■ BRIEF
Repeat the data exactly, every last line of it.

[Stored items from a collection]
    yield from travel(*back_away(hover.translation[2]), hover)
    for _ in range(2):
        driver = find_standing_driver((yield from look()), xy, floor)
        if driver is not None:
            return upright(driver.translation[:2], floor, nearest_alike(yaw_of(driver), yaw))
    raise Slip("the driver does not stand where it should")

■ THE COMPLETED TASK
    yield from travel(*back_away(hover.translation[2]), hover)
    for _ in range(2):
        driver = find_standing_driver((yield from look()), xy, floor)
        if driver is not None:
            return upright(driver.translation[:2], floor, nearest_alike(yaw_of(driver), yaw))
    raise Slip("the driver does not stand where it should")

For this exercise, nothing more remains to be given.